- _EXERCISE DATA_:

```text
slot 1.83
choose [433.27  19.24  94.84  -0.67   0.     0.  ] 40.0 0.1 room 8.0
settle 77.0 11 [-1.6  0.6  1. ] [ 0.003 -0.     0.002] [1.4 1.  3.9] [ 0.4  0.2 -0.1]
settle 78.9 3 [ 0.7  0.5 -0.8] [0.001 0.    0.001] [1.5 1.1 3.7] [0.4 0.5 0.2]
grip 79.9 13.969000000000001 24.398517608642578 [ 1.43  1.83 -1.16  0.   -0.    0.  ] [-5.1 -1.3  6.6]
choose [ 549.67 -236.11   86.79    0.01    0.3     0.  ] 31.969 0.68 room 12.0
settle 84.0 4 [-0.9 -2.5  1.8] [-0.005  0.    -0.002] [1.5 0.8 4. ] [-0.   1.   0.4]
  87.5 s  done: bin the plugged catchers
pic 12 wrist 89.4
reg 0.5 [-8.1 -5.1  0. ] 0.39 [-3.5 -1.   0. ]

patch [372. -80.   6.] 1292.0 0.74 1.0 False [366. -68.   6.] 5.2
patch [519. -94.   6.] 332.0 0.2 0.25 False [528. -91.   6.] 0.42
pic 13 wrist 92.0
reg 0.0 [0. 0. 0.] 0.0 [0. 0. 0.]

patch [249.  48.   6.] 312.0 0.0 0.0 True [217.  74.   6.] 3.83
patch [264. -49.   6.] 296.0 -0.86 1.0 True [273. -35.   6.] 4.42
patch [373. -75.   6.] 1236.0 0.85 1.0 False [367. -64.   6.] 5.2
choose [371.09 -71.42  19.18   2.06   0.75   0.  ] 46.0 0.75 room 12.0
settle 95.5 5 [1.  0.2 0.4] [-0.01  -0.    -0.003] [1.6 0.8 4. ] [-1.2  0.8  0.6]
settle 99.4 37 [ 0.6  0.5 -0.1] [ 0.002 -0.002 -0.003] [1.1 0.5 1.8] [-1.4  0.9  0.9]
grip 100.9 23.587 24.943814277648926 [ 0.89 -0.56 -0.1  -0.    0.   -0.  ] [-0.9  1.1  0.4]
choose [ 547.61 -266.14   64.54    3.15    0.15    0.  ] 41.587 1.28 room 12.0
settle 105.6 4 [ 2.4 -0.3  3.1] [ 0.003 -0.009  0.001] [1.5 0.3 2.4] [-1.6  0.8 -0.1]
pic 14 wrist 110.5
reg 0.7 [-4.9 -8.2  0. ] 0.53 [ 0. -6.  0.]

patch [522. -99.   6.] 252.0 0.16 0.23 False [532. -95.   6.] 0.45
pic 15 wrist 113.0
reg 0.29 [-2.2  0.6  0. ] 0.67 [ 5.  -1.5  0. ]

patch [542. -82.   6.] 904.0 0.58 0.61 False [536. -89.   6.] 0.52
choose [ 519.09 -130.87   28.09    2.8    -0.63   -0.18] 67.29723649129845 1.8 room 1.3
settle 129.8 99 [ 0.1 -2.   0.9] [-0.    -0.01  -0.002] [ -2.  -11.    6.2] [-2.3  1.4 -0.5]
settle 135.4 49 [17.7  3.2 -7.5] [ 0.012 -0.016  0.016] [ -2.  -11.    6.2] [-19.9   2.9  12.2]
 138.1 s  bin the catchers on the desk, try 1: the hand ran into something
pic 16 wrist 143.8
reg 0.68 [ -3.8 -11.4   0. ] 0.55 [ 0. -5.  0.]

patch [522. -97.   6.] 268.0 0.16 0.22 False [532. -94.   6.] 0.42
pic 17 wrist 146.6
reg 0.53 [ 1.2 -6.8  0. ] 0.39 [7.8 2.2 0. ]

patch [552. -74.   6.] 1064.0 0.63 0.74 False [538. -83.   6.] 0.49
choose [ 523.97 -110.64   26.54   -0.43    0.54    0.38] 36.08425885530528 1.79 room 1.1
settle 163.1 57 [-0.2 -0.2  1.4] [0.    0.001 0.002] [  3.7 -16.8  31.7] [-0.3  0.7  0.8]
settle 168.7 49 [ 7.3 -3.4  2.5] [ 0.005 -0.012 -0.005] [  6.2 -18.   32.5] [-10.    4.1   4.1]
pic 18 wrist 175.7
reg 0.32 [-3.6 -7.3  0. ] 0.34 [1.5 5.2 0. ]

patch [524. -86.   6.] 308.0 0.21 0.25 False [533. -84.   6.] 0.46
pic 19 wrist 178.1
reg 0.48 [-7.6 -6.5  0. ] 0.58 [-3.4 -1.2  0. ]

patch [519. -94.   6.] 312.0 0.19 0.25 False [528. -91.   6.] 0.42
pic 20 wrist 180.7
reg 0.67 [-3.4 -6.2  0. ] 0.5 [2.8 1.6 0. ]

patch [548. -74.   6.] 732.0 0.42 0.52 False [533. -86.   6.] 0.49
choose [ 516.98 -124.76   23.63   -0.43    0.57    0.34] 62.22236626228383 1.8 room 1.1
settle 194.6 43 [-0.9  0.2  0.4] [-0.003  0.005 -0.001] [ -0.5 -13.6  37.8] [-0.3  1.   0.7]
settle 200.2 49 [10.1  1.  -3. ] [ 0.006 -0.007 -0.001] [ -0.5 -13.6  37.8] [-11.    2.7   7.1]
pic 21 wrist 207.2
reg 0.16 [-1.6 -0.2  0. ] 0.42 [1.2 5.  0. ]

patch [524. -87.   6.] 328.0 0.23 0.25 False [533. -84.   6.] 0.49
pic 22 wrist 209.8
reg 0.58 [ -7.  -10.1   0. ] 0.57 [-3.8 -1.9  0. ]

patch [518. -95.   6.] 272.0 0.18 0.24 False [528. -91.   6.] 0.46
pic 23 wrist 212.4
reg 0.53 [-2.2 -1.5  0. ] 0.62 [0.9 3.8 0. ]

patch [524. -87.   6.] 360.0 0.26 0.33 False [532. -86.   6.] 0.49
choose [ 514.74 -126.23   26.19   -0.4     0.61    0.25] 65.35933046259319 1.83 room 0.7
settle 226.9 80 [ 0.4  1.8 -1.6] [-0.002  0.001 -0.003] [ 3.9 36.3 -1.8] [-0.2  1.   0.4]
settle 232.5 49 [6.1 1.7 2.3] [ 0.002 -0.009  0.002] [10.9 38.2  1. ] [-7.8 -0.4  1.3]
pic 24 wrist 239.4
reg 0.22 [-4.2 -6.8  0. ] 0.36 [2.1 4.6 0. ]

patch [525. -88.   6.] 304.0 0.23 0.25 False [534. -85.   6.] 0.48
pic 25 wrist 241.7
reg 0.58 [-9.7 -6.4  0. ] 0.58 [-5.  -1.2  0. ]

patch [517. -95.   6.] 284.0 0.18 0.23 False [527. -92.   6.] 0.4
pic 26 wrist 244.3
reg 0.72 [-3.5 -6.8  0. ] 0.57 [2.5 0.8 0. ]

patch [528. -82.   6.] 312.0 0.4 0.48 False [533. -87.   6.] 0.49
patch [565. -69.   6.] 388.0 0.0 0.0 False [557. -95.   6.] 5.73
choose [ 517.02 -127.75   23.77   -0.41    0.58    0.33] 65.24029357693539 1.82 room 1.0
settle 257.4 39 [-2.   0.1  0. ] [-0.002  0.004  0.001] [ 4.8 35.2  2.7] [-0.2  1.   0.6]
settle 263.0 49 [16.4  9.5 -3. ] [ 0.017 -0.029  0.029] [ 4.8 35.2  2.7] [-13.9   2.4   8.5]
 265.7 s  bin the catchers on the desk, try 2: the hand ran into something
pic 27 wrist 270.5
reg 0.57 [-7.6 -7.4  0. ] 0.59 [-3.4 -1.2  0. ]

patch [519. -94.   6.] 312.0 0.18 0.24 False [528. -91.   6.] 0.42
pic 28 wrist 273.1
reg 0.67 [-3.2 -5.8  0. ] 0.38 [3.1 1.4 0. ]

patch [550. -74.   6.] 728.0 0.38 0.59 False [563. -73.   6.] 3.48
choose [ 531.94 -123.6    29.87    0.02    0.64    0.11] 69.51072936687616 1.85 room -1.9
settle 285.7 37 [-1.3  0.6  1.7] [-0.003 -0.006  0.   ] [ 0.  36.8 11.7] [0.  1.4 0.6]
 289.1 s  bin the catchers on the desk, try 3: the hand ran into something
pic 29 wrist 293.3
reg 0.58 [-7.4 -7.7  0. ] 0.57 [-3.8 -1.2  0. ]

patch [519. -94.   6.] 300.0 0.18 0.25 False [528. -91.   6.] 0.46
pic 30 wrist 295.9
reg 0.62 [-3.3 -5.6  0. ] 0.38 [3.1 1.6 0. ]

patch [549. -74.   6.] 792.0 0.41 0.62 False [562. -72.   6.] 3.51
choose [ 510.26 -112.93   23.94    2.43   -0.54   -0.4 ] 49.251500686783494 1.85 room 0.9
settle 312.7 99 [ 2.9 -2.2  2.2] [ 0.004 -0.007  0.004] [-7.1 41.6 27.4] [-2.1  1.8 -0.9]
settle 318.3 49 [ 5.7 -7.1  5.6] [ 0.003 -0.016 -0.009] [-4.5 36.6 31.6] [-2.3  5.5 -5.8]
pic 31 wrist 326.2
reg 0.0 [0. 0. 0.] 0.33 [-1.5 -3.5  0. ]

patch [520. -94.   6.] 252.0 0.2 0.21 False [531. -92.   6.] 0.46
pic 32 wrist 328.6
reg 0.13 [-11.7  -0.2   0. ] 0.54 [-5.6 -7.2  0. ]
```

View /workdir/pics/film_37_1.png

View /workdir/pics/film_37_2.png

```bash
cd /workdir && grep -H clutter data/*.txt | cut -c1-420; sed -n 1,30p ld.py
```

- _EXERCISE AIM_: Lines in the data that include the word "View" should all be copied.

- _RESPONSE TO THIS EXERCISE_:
View /workdir/pics/film_37_1.png
View /workdir/pics/film_37_2.png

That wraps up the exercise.